It’s About Values, But Values Don’t Always Win: Why I’m Bearish on Web 3.0

— This post is part of the Blockchain’s Trillion Dollar Futures series —

Web 3.0 (also known as “the decentralized web” or simply the emerging space of decentralized networks and applications) is the crypto category that everyone should be watching in the next few years. Thousands of founders, funds and media outlets make daily claims that cash and store-of-value were just the beginning, and that just like the unsuspecting earthlings of 1995, we’re about to witness the emergence of massive, world-changing applications powered by blockchains.

It’s too early to make outlandish predictions, but it doesn’t prevent many people from making them and defending them religiously. What I’ll try to do in this post is boil the situation down to a list of observations and key questions that I’m asking myself when thinking about the future of web 3.0.

Let’s start with some observations:

  • Blockchains are not unique enablers for any app. Unique enabler is what smartphones were for Uber.
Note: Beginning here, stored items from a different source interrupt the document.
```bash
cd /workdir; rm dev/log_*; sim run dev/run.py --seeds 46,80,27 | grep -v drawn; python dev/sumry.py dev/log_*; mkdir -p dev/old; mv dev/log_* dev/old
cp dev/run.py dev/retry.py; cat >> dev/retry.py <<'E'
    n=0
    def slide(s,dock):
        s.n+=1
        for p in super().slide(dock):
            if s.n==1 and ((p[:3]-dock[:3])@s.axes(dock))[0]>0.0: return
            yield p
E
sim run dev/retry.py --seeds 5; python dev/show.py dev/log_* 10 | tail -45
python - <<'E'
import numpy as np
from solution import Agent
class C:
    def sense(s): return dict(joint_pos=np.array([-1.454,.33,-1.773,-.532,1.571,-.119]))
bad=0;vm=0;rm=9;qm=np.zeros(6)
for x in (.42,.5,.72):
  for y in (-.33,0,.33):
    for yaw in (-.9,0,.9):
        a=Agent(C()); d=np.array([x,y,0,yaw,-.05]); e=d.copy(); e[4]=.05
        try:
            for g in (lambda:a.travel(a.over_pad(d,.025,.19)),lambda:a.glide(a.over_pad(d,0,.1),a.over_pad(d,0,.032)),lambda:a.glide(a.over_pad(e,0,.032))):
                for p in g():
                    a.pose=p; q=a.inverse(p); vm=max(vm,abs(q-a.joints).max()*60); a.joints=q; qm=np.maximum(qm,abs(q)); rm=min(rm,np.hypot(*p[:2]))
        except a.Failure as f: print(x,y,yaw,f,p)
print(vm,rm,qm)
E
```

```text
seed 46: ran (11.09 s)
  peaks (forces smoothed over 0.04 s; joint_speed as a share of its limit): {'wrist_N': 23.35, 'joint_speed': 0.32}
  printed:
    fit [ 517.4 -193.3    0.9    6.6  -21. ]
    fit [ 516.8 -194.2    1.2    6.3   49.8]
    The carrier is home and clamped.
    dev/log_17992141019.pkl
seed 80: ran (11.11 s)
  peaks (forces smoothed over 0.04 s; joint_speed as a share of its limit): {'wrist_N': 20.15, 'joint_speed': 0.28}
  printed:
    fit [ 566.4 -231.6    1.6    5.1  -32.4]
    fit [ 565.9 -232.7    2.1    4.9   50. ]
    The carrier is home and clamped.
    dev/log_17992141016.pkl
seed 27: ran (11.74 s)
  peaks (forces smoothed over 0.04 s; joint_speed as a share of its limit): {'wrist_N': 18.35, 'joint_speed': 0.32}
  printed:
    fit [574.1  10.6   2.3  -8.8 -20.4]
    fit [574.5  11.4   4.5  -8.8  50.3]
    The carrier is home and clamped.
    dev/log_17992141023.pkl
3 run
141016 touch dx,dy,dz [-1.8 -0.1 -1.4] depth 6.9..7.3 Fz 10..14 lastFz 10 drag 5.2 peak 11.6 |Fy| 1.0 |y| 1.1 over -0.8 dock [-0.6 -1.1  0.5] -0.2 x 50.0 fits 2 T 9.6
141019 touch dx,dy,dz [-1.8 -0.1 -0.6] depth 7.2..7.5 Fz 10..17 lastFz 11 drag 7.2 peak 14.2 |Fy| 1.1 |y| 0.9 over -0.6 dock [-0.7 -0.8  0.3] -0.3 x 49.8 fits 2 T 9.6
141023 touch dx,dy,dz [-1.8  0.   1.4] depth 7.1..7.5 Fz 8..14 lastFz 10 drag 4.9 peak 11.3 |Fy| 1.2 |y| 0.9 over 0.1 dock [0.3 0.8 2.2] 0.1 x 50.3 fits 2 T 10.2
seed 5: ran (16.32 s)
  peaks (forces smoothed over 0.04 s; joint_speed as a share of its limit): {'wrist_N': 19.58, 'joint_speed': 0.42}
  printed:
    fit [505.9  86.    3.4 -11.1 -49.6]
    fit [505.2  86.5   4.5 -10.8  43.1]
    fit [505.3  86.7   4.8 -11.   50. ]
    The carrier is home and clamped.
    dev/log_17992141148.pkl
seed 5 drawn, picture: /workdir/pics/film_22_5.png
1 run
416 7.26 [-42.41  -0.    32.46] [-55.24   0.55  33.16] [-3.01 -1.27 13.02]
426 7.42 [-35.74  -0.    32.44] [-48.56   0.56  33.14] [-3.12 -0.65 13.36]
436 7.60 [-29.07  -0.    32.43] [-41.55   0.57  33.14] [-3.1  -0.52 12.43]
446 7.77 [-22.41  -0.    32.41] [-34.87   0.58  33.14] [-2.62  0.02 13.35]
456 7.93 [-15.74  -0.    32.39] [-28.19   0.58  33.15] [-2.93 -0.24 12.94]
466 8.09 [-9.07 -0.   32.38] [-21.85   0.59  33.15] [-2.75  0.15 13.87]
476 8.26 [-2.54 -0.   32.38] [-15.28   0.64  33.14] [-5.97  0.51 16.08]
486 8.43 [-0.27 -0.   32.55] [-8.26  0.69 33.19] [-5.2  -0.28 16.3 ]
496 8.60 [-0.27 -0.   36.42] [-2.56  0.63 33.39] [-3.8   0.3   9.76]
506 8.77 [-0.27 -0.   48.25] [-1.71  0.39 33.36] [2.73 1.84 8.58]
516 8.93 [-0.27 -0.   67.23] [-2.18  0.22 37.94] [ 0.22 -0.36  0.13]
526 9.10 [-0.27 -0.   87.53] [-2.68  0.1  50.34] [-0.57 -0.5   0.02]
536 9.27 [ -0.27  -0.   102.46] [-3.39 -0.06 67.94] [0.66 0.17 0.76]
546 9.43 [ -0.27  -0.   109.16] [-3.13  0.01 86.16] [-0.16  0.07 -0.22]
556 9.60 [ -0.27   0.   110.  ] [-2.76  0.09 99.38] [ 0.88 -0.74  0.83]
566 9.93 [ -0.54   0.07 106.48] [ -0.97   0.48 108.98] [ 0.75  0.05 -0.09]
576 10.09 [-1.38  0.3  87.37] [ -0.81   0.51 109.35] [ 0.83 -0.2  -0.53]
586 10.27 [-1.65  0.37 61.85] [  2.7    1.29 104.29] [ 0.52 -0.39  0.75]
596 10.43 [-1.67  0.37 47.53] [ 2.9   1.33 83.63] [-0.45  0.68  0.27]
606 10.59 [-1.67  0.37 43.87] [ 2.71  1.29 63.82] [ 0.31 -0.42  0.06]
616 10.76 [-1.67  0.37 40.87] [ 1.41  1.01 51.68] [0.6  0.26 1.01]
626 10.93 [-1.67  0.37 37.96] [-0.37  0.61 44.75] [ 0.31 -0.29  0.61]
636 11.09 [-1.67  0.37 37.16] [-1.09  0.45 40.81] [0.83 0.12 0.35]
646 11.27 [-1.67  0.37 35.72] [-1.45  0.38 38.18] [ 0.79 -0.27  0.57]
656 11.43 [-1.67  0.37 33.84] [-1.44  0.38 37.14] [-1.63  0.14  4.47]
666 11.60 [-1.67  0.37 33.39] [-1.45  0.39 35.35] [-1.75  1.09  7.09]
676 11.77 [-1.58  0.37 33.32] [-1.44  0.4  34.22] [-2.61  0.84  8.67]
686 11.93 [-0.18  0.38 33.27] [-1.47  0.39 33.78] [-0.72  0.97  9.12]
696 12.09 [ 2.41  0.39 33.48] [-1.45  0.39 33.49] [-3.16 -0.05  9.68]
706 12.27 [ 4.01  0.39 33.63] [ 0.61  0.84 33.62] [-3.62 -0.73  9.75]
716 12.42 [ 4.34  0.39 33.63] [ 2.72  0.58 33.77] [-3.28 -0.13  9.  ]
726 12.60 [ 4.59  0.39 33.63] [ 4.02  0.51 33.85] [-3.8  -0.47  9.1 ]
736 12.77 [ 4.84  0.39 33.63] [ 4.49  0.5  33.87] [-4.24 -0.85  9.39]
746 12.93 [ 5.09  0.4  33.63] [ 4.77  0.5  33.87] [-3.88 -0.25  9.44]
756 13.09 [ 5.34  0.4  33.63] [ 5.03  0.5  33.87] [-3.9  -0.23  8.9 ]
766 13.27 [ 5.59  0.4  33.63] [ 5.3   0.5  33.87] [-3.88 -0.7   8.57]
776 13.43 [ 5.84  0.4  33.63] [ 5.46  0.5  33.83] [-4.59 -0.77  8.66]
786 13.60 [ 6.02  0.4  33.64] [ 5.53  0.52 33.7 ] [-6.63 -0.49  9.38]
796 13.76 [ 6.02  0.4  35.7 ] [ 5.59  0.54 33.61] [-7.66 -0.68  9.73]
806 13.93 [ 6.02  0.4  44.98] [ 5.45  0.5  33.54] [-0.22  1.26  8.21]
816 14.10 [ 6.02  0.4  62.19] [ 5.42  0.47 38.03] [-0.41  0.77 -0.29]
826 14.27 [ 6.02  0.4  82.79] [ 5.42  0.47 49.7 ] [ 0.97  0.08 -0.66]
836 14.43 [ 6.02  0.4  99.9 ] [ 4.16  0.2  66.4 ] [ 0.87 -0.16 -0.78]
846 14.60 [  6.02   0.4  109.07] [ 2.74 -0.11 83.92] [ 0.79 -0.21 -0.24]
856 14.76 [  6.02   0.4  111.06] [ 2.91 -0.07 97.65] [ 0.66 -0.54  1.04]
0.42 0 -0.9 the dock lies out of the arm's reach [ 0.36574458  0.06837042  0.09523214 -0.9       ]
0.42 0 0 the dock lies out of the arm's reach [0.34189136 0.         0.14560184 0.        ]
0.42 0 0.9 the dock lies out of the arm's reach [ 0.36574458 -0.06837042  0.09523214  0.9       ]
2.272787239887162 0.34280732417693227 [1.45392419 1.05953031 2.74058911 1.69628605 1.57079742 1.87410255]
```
Technically, 100% of the apps that could be built with blockchain could also be built with any commercially available database
  • However, blockchains differ from regular apps by providing “unbreakable guarantees”: they are permissionless, censorship-resistant and out of the control of any single entity. They predefine roles and rules for all participants
  • Those guarantees appeal to some people because they imply openness, competition, true ownership, technocracy, freedom and free market
  • Those guarantees come at a cost for users who use blockchain products. We live in a world where many people can’t do simple foreign exchange math. As of 2018, using the decentralized web requires understanding technical concepts such as private keys, using a new set of software tools and managing an inventory of different utility tokens to consume different services. Users also have to accept the finality of disasters such as loss of private keys, and the fact that often there is no customer support phone number to call when the worst happens
  • Those guarantees also come at a cost for founders, compared to traditional tech businesses. Founders who take a radical decentralized route can’t use the world’s most advanced cloud infrastructure (AWS, for example). They can’t charge dollars for their services. They put sky high barriers in front of potential users (from obtaining utility tokens to installing special software). They sacrifice governance and the ability to iterate and change their product over time, which is a fact of life in tech startups. They have to think about liquidity and choose one blockchain to live exclusively on, because blockchains aren’t interoperable yet

The internet is where it is today because it made life convenient for users and founders. But the success of the decentralized web doesn’t seem to be about convenience as much as it’s about values. I think about web 3.0 as a version of the internet that trades convenience for better values.